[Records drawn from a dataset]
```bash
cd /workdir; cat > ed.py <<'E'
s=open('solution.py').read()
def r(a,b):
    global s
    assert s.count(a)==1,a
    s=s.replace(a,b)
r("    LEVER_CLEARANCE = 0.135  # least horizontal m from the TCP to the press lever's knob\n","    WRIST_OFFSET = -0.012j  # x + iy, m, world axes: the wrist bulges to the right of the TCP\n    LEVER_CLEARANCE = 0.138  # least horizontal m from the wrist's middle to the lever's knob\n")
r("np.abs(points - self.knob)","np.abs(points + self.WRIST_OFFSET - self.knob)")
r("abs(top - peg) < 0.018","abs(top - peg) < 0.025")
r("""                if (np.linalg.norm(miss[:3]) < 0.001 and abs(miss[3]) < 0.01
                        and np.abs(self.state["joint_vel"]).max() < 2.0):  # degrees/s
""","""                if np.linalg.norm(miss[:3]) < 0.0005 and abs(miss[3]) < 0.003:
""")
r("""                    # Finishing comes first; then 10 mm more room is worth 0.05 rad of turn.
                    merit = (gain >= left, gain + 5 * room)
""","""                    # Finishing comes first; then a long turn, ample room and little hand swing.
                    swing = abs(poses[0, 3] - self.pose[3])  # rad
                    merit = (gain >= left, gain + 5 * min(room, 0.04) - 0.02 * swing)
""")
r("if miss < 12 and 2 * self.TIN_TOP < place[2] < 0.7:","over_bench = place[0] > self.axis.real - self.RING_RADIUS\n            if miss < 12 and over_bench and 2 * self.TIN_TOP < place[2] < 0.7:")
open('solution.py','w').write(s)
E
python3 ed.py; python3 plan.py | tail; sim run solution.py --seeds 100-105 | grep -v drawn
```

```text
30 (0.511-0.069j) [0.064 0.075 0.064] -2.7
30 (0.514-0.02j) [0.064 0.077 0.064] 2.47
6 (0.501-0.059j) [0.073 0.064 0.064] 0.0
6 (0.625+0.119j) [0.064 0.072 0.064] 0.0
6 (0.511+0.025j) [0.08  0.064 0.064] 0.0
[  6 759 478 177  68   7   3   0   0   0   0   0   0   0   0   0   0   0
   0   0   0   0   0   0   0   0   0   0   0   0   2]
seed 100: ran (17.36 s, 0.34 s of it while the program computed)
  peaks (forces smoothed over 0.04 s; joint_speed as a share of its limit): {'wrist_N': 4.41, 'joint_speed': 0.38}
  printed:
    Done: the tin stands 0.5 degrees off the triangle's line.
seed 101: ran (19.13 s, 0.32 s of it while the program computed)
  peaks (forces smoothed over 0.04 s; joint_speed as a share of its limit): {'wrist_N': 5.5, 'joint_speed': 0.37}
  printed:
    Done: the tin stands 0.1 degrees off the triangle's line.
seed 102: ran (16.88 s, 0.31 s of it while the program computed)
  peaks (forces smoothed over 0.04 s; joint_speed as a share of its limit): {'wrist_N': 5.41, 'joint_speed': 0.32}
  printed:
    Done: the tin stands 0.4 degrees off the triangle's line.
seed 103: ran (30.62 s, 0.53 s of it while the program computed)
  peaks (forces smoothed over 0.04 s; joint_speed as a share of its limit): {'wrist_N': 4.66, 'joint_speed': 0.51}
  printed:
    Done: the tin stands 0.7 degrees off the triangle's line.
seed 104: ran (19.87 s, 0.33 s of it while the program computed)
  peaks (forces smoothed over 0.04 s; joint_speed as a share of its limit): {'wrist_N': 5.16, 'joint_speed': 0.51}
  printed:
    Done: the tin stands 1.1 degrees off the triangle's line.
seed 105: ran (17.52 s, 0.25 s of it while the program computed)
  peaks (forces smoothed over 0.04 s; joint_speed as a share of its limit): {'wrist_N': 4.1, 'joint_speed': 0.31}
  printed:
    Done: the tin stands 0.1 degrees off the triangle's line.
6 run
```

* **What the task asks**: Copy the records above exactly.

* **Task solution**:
```bash
cd /workdir; cat > ed.py <<'E'
s=open('solution.py').read()
def r(a,b):
    global s
    assert s.count(a)==1,a
    s=s.replace(a,b)
r("    LEVER_CLEARANCE = 0.135  # least horizontal m from the TCP to the press lever's knob\n","    WRIST_OFFSET = -0.012j  # x + iy, m, world axes: the wrist bulges to the right of the TCP\n    LEVER_CLEARANCE = 0.138  # least horizontal m from the wrist's middle to the lever's knob\n")
r("np.abs(points - self.knob)","np.abs(points + self.WRIST_OFFSET - self.knob)")
r("abs(top - peg) < 0.018","abs(top - peg) < 0.025")
r("""                if (np.linalg.norm(miss[:3]) < 0.001 and abs(miss[3]) < 0.01
                        and np.abs(self.state["joint_vel"]).max() < 2.0):  # degrees/s
""","""                if np.linalg.norm(miss[:3]) < 0.0005 and abs(miss[3]) < 0.003:
""")
r("""                    # Finishing comes first; then 10 mm more room is worth 0.05 rad of turn.
                    merit = (gain >= left, gain + 5 * room)
""","""                    # Finishing comes first; then a long turn, ample room and little hand swing.
                    swing = abs(poses[0, 3] - self.pose[3])  # rad
                    merit = (gain >= left, gain + 5 * min(room, 0.04) - 0.02 * swing)
""")
r("if miss < 12 and 2 * self.TIN_TOP < place[2] < 0.7:","over_bench = place[0] > self.axis.real - self.RING_RADIUS\n            if miss < 12 and over_bench and 2 * self.TIN_TOP < place[2] < 0.7:")
open('solution.py','w').write(s)
E
python3 ed.py; python3 plan.py | tail; sim run solution.py --seeds 100-105 | grep -v drawn
```

```text
30 (0.511-0.069j) [0.064 0.075 0.064] -2.7
30 (0.514-0.02j) [0.064 0.077 0.064] 2.47
6 (0.501-0.059j) [0.073 0.064 0.064] 0.0
6 (0.625+0.119j) [0.064 0.072 0.064] 0.0
6 (0.511+0.025j) [0.08  0.064 0.064] 0.0
[  6 759 478 177  68   7   3   0   0   0   0   0   0   0   0   0   0   0
   0   0   0   0   0   0   0   0   0   0   0   0   2]
seed 100: ran (17.36 s, 0.34 s of it while the program computed)
  peaks (forces smoothed over 0.04 s; joint_speed as a share of its limit): {'wrist_N': 4.41, 'joint_speed': 0.38}
  printed:
    Done: the tin stands 0.5 degrees off the triangle's line.
seed 101: ran (19.13 s, 0.32 s of it while the program computed)
  peaks (forces smoothed over 0.04 s; joint_speed as a share of its limit): {'wrist_N': 5.5, 'joint_speed': 0.37}
  printed:
    Done: the tin stands 0.1 degrees off the triangle's line.
seed 102: ran (16.88 s, 0.31 s of it while the program computed)
  peaks (forces smoothed over 0.04 s; joint_speed as a share of its limit): {'wrist_N': 5.41, 'joint_speed': 0.32}
  printed:
    Done: the tin stands 0.4 degrees off the triangle's line.
seed 103: ran (30.62 s, 0.53 s of it while the program computed)
  peaks (forces smoothed over 0.04 s; joint_speed as a share of its limit): {'wrist_N': 4.66, 'joint_speed': 0.51}
  printed:
    Done: the tin stands 0.7 degrees off the triangle's line.
seed 104: ran (19.87 s, 0.33 s of it while the program computed)
  peaks (forces smoothed over 0.04 s; joint_speed as a share of its limit): {'wrist_N': 5.16, 'joint_speed': 0.51}
  printed:
    Done: the tin stands 1.1 degrees off the triangle's line.
seed 105: ran (17.52 s, 0.25 s of it while the program computed)
  peaks (forces smoothed over 0.04 s; joint_speed as a share of its limit): {'wrist_N': 4.1, 'joint_speed': 0.31}
  printed:
    Done: the tin stands 0.1 degrees off the triangle's line.
6 run
```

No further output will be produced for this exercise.